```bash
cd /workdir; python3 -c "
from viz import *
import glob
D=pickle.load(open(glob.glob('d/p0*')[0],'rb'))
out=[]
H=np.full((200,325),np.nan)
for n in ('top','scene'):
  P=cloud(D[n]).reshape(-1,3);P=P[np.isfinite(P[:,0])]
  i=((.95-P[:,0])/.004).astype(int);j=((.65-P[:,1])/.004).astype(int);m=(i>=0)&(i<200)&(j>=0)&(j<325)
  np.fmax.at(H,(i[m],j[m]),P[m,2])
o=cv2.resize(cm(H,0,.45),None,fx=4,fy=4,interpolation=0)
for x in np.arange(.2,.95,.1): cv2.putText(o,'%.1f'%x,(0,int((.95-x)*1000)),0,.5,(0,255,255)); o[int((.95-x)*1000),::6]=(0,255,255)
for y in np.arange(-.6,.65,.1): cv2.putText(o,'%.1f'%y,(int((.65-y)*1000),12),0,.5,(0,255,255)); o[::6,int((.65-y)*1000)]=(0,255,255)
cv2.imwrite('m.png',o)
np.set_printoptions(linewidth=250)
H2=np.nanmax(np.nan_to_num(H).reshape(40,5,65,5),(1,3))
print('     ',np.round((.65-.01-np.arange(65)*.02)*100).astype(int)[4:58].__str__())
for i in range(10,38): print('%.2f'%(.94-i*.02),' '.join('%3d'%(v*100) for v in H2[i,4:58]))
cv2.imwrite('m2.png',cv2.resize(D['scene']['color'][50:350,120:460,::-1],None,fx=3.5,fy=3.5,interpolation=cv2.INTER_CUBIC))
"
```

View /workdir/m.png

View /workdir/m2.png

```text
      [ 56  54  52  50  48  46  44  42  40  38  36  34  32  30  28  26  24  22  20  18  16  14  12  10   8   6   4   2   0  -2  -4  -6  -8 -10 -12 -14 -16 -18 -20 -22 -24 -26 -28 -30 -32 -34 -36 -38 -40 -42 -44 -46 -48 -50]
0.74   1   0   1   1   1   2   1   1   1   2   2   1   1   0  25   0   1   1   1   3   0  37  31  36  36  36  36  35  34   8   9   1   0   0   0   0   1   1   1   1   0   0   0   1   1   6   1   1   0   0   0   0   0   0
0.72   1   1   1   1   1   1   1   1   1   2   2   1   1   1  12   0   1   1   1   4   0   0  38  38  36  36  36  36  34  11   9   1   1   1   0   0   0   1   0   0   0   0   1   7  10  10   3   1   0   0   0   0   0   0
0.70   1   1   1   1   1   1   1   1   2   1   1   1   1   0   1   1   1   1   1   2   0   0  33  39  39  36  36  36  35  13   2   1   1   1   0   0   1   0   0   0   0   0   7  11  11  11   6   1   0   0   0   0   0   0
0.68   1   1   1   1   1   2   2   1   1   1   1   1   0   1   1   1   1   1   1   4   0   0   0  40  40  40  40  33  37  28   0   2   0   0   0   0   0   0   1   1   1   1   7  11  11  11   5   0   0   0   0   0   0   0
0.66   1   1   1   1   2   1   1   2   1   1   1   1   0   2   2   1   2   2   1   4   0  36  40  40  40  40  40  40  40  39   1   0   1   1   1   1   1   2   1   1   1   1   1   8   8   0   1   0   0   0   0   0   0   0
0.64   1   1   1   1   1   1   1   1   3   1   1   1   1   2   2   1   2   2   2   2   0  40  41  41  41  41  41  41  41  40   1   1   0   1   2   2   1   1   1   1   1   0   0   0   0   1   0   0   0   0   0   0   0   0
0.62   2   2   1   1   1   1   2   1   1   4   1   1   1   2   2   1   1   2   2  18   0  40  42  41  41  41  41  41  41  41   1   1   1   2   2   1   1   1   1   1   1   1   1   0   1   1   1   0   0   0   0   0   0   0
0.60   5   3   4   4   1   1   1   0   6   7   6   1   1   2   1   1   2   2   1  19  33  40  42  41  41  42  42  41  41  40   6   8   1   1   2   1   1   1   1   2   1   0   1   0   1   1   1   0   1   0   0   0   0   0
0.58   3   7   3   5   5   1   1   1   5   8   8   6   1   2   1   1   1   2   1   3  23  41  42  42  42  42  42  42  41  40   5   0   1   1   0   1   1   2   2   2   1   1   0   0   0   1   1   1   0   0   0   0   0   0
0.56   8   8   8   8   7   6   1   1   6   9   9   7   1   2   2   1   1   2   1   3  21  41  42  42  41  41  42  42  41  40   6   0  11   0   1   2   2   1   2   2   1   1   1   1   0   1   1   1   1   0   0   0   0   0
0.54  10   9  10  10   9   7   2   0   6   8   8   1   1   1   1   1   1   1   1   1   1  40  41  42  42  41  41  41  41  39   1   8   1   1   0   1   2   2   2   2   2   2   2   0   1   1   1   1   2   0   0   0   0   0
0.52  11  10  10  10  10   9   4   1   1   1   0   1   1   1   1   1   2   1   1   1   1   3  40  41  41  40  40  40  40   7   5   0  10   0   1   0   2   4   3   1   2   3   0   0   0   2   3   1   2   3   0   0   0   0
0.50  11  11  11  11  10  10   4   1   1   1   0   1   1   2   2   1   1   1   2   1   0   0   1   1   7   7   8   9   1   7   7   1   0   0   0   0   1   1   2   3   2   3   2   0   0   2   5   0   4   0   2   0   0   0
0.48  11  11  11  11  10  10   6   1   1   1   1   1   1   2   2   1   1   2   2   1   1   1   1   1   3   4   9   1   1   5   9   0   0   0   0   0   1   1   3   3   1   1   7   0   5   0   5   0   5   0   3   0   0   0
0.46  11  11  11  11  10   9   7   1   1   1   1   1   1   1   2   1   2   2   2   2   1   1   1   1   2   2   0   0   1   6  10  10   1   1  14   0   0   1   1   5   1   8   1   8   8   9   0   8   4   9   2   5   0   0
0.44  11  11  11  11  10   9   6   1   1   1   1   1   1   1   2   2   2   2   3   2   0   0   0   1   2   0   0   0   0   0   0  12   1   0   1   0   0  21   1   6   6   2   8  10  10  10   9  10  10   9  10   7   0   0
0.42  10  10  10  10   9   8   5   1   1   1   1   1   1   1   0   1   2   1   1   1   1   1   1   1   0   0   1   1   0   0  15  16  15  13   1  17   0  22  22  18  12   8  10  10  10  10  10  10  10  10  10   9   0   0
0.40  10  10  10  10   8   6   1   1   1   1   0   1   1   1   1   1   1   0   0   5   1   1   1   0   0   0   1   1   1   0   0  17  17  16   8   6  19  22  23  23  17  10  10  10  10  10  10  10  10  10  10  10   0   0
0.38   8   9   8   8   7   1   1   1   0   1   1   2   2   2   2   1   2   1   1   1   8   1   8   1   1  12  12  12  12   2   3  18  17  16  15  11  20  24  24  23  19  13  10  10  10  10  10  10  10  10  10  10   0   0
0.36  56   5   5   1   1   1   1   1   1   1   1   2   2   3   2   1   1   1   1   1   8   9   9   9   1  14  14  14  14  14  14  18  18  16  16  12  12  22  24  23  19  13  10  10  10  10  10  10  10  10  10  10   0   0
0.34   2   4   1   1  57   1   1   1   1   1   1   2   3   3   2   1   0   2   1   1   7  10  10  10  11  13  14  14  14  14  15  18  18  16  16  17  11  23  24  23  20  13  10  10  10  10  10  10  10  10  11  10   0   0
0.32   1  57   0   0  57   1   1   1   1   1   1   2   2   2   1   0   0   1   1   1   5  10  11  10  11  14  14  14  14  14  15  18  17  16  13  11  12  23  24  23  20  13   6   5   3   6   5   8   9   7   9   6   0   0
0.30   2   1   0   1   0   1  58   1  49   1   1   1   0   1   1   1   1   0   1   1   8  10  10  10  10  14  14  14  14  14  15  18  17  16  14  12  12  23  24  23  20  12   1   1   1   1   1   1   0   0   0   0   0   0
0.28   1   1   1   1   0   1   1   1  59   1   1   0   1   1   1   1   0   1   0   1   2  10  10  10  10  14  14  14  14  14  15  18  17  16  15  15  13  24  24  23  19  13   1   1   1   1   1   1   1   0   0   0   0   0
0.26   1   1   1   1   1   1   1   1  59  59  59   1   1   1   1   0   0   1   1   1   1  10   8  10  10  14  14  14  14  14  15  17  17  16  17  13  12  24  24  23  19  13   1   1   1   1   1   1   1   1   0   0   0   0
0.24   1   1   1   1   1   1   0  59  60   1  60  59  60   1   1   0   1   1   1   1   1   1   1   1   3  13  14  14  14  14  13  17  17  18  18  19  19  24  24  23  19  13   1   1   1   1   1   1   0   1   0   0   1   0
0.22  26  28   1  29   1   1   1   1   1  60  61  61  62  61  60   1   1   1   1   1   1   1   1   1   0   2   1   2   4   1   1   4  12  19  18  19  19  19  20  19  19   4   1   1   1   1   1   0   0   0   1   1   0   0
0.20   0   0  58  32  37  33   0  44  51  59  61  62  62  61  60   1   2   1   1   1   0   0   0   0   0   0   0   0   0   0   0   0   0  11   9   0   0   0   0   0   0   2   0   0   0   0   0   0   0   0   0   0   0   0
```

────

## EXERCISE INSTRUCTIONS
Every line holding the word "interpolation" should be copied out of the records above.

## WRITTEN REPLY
o=cv2.resize(cm(H,0,.45),None,fx=4,fy=4,interpolation=0)
cv2.imwrite('m2.png',cv2.resize(D['scene']['color'][50:350,120:460,::-1],None,fx=3.5,fy=3.5,interpolation=cv2.INTER_CUBIC))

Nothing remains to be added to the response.